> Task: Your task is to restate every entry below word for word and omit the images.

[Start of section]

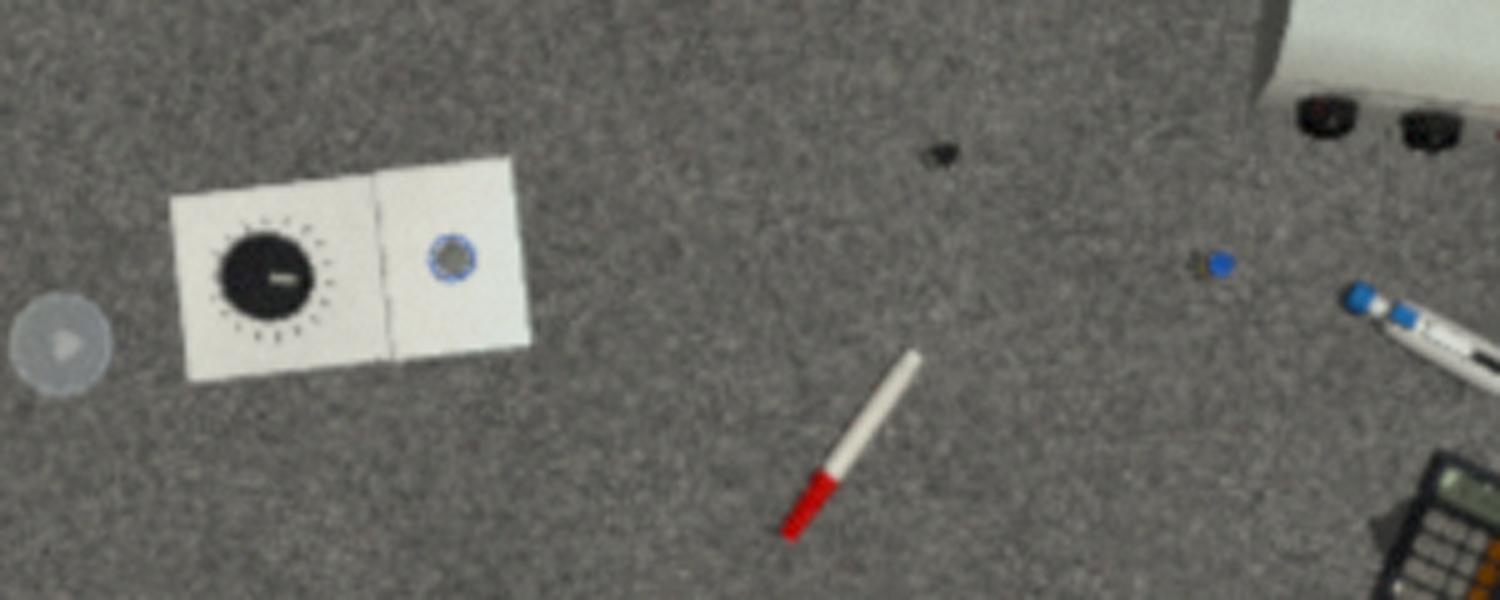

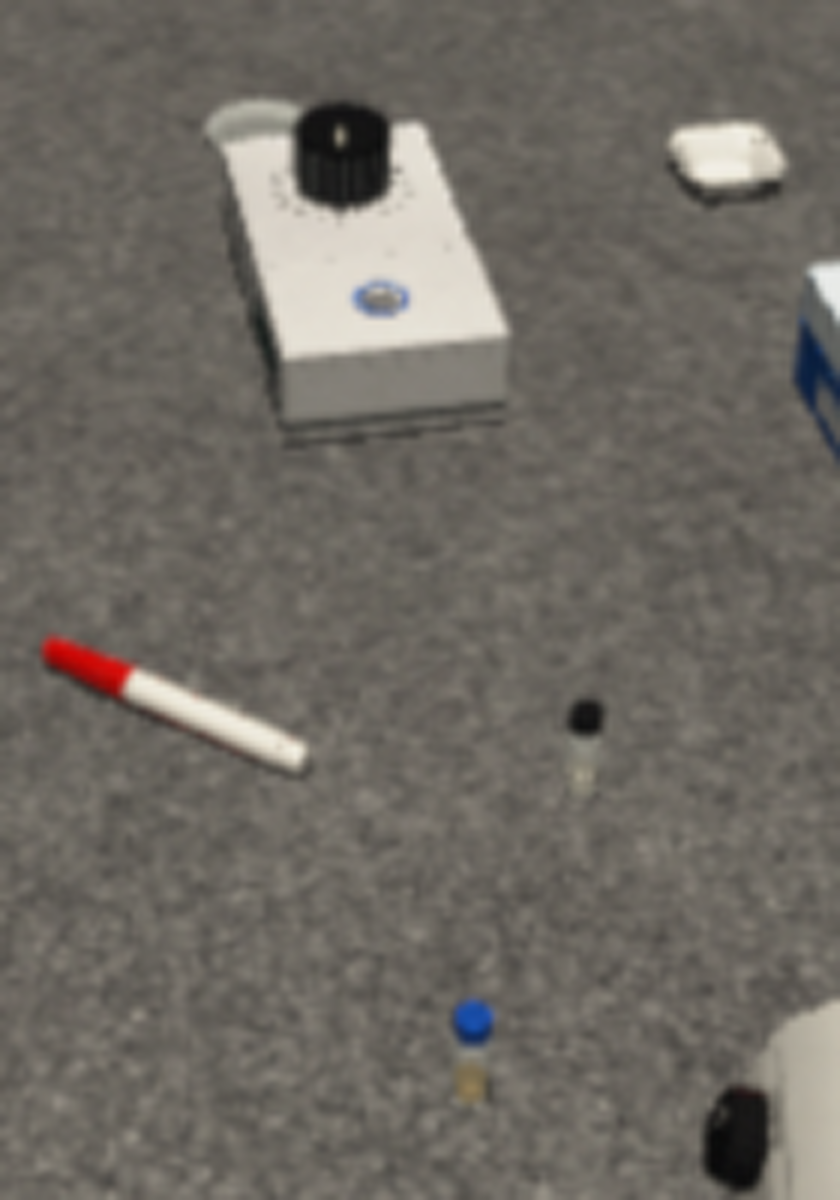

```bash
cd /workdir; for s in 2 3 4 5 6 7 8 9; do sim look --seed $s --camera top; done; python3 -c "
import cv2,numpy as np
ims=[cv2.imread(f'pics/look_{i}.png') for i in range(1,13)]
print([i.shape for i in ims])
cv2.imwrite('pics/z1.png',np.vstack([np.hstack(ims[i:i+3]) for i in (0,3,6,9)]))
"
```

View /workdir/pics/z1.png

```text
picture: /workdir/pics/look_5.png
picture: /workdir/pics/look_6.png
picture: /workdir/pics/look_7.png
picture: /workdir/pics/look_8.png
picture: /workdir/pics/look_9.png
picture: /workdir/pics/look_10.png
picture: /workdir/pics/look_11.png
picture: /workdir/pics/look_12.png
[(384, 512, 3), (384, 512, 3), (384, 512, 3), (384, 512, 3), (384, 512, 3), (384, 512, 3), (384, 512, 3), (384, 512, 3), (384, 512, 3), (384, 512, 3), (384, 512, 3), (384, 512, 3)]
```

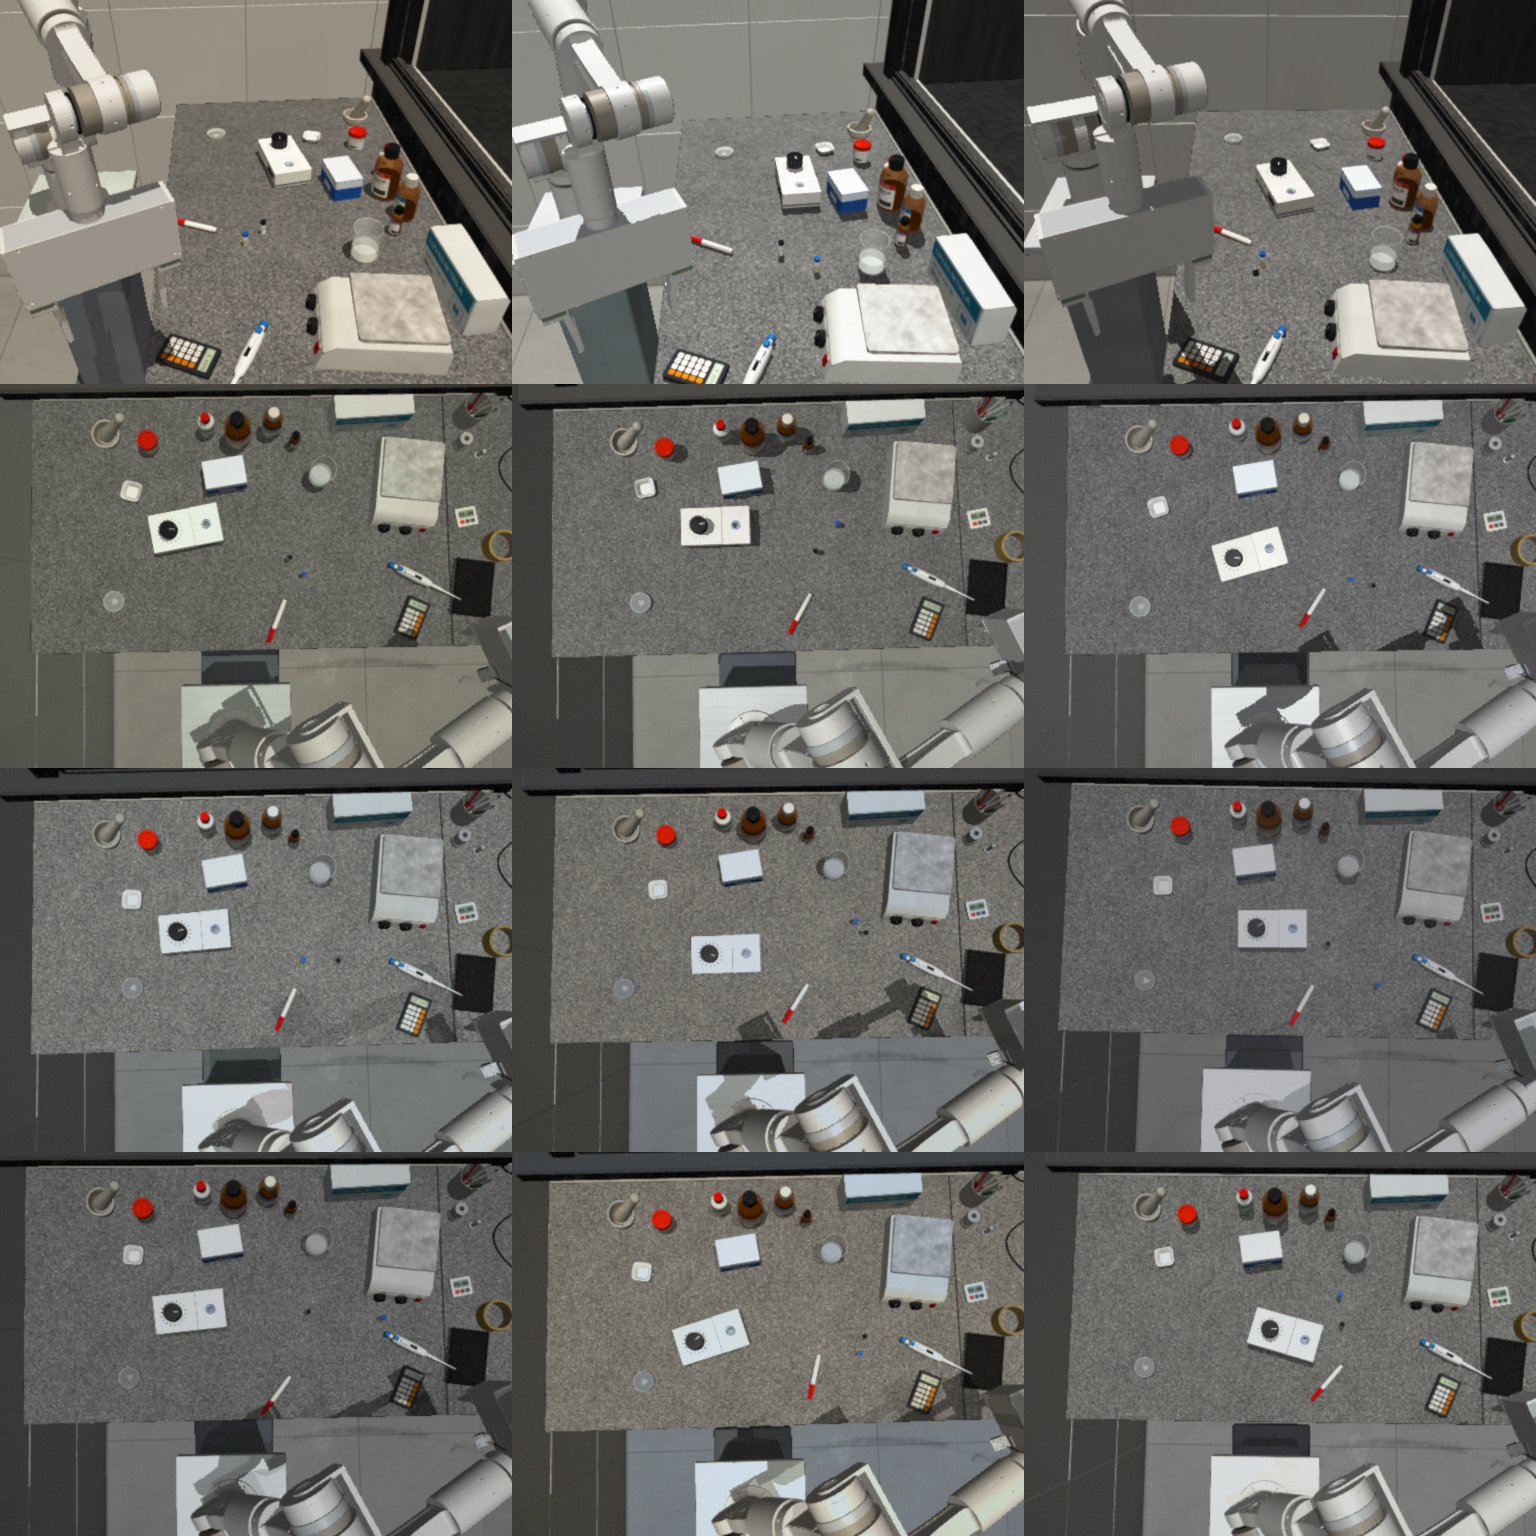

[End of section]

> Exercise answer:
```bash
cd /workdir; for s in 2 3 4 5 6 7 8 9; do sim look --seed $s --camera top; done; python3 -c "
import cv2,numpy as np
ims=[cv2.imread(f'pics/look_{i}.png') for i in range(1,13)]
print([i.shape for i in ims])
cv2.imwrite('pics/z1.png',np.vstack([np.hstack(ims[i:i+3]) for i in (0,3,6,9)]))
"
```

View /workdir/pics/z1.png

```text
picture: /workdir/pics/look_5.png
picture: /workdir/pics/look_6.png
picture: /workdir/pics/look_7.png
picture: /workdir/pics/look_8.png
picture: /workdir/pics/look_9.png
picture: /workdir/pics/look_10.png
picture: /workdir/pics/look_11.png
picture: /workdir/pics/look_12.png
[(384, 512, 3), (384, 512, 3), (384, 512, 3), (384, 512, 3), (384, 512, 3), (384, 512, 3), (384, 512, 3), (384, 512, 3), (384, 512, 3), (384, 512, 3), (384, 512, 3), (384, 512, 3)]
```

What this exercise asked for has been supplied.